- AstraZeneca and the University of Oxford are facing criticism for the results of the COVID-19 vaccine trial after they acknowledged a mistake in vaccine dosing.
- In the study, some patients received two full doses of the vaccine, while others had a half dose in the first shot and a full dose in the second.
- AstraZeneca CEO Dr. Mene Pangalos described the “error” as “serendipity”: The vaccine was 90% effective in the group against the initial half-dose, compared to 62% in the full-dose group.
- Some health experts have expressed concern about the mistake. “Astrazeneca / Oxford is rated poorly for transparency and rigor,” said a biostatist at the University of Florida.
- Pangalos told The Wall Street Journal on Wednesday that the mistake was “insignificant.”
- Visit the Business Insider website for more news.
AstraZeneca and the University of Oxford on Wednesday acknowledged a dosing error in their COVID-19 vaccine trial – and some health experts say it has eroded their self-confidence in the shot.
The COVID-19 vaccine was on average 70% effective, according to the large-scale study results announced on Monday.
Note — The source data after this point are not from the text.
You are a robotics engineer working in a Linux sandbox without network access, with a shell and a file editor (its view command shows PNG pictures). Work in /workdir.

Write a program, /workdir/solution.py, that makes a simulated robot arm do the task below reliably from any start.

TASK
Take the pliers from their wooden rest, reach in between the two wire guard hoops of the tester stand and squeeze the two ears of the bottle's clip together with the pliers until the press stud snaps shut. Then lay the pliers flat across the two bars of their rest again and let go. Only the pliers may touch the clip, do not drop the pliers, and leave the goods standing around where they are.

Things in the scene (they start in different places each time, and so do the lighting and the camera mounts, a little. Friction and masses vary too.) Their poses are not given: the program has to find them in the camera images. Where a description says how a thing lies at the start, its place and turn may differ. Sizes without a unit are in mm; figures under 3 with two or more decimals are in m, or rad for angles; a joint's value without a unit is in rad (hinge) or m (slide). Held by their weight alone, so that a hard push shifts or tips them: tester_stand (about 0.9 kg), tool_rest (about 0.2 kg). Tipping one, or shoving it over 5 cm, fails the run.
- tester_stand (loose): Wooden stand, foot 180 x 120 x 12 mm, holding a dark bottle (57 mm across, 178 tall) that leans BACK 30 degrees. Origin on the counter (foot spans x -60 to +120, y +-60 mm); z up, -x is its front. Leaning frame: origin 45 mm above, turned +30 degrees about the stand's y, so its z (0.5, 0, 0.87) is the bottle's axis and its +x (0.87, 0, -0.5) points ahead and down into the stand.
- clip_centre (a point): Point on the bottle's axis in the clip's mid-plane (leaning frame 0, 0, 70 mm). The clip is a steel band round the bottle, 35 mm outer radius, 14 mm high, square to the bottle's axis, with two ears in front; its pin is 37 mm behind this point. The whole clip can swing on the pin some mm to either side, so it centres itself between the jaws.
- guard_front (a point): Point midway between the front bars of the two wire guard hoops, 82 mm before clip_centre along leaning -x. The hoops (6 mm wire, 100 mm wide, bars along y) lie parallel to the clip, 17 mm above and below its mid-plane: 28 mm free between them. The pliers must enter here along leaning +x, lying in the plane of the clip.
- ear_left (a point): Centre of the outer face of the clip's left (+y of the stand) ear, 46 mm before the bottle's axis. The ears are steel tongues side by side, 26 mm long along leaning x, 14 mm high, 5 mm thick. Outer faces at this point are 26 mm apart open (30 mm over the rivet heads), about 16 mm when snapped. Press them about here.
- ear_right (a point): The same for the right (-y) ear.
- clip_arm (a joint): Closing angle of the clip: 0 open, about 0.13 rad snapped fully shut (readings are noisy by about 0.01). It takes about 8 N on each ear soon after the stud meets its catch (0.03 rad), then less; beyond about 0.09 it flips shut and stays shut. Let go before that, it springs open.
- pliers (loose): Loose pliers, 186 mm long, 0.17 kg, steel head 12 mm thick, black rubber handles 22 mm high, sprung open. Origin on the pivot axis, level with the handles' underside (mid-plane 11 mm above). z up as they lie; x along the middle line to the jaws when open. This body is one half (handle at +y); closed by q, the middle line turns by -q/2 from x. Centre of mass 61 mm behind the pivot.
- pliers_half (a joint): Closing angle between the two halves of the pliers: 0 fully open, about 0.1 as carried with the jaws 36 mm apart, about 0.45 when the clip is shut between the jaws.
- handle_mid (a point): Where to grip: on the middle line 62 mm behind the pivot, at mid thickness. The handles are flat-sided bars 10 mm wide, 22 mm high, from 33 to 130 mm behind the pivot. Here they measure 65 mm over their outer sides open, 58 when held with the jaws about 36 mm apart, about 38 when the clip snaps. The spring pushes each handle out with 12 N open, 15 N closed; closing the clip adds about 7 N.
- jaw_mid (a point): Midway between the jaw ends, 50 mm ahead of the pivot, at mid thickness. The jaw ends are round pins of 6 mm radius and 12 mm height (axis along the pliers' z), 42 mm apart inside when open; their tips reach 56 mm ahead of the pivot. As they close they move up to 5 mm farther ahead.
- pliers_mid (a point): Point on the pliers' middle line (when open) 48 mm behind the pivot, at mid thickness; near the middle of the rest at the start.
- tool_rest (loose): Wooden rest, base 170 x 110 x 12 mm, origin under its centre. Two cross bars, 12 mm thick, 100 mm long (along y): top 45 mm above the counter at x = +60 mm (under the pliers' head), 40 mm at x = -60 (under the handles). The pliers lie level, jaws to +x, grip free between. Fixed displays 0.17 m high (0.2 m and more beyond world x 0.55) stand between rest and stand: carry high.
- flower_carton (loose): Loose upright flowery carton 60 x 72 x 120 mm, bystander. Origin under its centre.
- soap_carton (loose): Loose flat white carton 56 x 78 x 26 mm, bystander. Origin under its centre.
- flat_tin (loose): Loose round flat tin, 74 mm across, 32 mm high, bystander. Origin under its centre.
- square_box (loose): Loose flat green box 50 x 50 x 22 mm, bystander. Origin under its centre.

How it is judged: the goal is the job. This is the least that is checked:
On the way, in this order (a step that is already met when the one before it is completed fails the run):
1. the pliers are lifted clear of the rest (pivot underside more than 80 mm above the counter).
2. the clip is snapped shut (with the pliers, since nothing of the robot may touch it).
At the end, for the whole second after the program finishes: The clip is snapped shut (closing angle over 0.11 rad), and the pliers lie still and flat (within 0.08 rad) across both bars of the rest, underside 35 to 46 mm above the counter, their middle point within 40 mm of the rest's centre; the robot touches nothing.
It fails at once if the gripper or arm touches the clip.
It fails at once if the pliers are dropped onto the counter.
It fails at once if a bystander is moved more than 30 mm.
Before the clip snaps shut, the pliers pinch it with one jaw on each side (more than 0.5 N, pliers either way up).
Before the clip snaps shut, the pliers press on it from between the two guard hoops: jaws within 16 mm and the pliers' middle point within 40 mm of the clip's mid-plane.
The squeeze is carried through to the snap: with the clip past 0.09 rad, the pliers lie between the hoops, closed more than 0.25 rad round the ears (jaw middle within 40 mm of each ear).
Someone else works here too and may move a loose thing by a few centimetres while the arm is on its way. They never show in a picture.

The vaccine was 62% effective in those who had two full doses, but rose to 90% in those who had half the dose at the first shot.
On Monday, AstraZeneca acknowledged that half the dose was initially a “mistake,” Reuters first reported. The plan was for patients in the UK study to receive two full doses of the vaccine one month apart, but some received half the dose for their first shot.
“We went back and checked … and learned that the vaccine dose was halved,” Dr. Mene Pangalos, head of AstraZeneca, who is responsible for the company’s research and development, told Reuters.
Half a dose seemed to increase the effectiveness of the vaccine, and Pangalos described the defect as “serendipity.”
“Essentially, that’s how we stumble into doing half the full dose (group),” Pangalos said. – Yes, it was a mistake.
More than 20,000 volunteers in the UK, Brazil and South Africa took part in the studies.
In a press release on Monday, AstraZeneca said less than 2,800 patients received the smaller dosing regimen, compared to nearly 8,900 patients who received two full doses.
Some experts raised concerns about the error.
On Tuesday, Moncef Slaoui, head of the U.S. vaccination program against Operation Warp Speed, told reporters that participants receiving the half-strength starting dose were under the age of 55, according to The New York Times.
If half the dose has not been tested in elderly patients, this raises questions about the effectiveness of AstraZeneca, as elderly people are usually at the highest risk of serious infection.
In addition, the results of the effectiveness of clinical trials in the UK and Brazil, which, according to The Times, were designed differently, were collected.
John LaMattina, former president of Pfizer’s global research and development unit, is a beep “it was hard to believe” that the Food and Drug Administration would issue an emergency license for a vaccine whose most effective dose had been given to 2,300 people.
—John LaMattina (@John_LaMattina) November 24, 2020
John Moore, a professor of microbiology and immunology at Weill Cornell Medical College, told The Times: “The press release raised more questions than it answered.”
Natalie Dean, a biostatisticist at the University of Florida who designs vaccine studies, posted on Twitter: “Astrazeneca / Oxford gets poor quality transparency and rigor when it comes to the results of vaccine trials they report.”
He asked how AstraZeneca had tracked the investigations.
“I really don’t know what to do with the results,” Dean wrote in a follow-up tweet. “I’m glad it’s not the first vaccine they’re reading because it’s terribly confusing for experts and non-experts alike.”
—Natalie E. Dean, PhD (@nataliexdean) November 24, 2020
Read more: Wall Street analysts explain how an unexpected break in AstraZeneca’s coronavirus vaccine trial could slow down the pandemic stop
AstraZeneca did not respond immediately to Business Insider’s comments, but a spokesman told The Times that the negotiations were “conducted to the highest standards”.
Pangalos also told The Wall Street Journal on Wednesday that the mistake was “insignificant.”
“Either way, cut the data – even if we only believe in full-dose, full-dose data … We still have efficacy that reaches the approval threshold for a vaccine that is more than 60% effective – ot “he said.
This is not the first hurdle AstraZeneca and Oxford University have faced. Their vaccine trials were paused after an “unexplained disease” in one of the UK’s experimental participants in September. But they were soon given the green light to start again.
This month, pharmaceutical manufacturers Pfizer and Moderna announced that late-stage test results suggest that their vaccines are about 95% effective in preventing COVID-19.
Although AstraZeneca has been shown to be less effective, the manufacturers say it is significantly cheaper and easier to distribute than the other two.